John Ehle was as comfortable hobnobbing with the wealthy as he was with the most humble, and he was a very generous person. He was the only person who ever invited my late wife, our seven children, and me to a restaurant meal. He brought a car-load of remainder books - Innocent Bigamy by Olive Tilford Dargan - from Winston-Salem to me in Berea one January; he even let me drive him to the Lexington airport from Berea in his sports car and use it until I came to pick him up, and he invited my family to visit him at Penland for a cook-out where we met his daughter, Jennifer, a distinguished actress in her own right. John Ehle was a thoughtful person with a wide range of interests, but he was not naturally gregarious. Conversations with him were likely to be filled with long silences punctuated with wit, striking observations and intriguing juxtapositions.
John Ehle was much more than one of our region’s most distinguished writers. He was a courageous and exemplary and accomplished citizen, as well as a caring and compassionate person.
AWARDS
Blood at the Root: A Racial Cleansing in America won one of the American Book Awards presented for 2017 by the Before Columbus Foundation.
Nominated for Transylvania University’s Judy Gaines Young Book Award presented to the author of a book of distinction from the Appalachian Region for 2018 are:
Galaxie Wagon by Darnell Arnoult
Trampoline by Robert Gipe
Small Treasons by Robert Powell
The Weatherford Awards were established by the late Al Perrin in 1970 under the aegis of Berea College to honor W. D. Weatherford and later his son, Willis Weatherford, pioneers in service to Berea College and to Appalachian Studies. They honored a book each year deemed to be the most outstanding of books related to the Southern Appalachian Region. In the year 2000, the Appalachian Studies Association became a joint sponsor of the Award, and beginning in 2003 two awards were given – in fiction and non-fiction. In 2010 a third award – for poetry - was established in honor of Grace Toney Edwards.
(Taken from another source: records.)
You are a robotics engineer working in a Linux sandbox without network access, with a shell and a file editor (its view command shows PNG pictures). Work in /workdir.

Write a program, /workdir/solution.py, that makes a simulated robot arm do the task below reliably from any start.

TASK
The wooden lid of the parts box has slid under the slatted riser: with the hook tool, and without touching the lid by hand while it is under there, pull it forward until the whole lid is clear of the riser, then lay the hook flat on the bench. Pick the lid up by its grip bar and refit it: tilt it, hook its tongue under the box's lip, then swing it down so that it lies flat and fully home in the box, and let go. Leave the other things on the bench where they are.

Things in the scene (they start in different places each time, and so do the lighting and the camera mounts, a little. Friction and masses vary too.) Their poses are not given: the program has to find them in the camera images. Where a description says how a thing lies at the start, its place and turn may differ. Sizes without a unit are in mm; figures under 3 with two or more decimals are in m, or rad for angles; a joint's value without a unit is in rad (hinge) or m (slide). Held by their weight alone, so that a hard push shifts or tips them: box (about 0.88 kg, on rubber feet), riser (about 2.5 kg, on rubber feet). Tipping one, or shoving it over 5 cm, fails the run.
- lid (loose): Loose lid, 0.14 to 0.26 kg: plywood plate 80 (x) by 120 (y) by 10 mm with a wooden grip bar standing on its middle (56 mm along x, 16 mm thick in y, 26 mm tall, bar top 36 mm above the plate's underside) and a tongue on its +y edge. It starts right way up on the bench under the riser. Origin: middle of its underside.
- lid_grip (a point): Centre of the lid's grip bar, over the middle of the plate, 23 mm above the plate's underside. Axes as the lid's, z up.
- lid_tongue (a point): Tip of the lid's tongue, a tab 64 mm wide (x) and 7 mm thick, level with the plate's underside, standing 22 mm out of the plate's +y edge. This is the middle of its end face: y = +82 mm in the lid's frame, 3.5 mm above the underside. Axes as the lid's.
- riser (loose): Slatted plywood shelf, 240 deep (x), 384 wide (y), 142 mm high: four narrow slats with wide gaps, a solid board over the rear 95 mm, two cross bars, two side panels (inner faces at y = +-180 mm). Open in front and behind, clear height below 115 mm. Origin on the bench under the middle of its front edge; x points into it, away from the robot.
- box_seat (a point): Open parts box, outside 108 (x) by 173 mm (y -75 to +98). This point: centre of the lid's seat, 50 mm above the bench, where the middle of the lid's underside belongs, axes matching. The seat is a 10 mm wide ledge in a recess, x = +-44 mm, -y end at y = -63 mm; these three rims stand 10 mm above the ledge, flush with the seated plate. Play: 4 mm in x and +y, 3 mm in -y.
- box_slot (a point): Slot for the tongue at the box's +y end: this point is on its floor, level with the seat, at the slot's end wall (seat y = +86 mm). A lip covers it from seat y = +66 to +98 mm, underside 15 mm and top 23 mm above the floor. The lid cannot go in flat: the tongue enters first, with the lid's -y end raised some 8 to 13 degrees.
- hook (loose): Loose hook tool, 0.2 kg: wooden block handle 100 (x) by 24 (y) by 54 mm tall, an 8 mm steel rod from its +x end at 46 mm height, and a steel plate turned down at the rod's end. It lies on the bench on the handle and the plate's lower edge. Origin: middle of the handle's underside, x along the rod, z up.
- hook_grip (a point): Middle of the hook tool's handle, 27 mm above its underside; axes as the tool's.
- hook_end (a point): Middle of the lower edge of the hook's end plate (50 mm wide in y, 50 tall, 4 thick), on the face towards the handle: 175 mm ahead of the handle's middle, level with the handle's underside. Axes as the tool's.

For 2017 the award in fiction has been given to The Last Ballad by Wiley Cash. James Still: A Life by Carol Boggess received the award for non-fiction. The poetry award went to Palindrome by Pauletta Hansel. Finalists in poetry are American Purgatory by Rebecca Gayle Howell and Planet of the Best Love Songs by Ron Houchin. Finalists in non-fiction are The Life and Work of John C. Campbell by Olive Dame Campbell edited by Elizabeth McCutchen, The Industrialist and the Mountaineer: The Eastham-Thompson Feud and the Struggle for Wet Virginia’s Timber Frontier by Ron Lewis and The Rebel in the Red Jeep: Ken Hechler’s Life in West Virginia Politics by Carter Taylor Seaton. Finalists for fiction are Fire Is Your Water by Jim Minick, Monsters in Appalachia by Sheryl Monks, and The Animators by Kayla Rae Whitaker.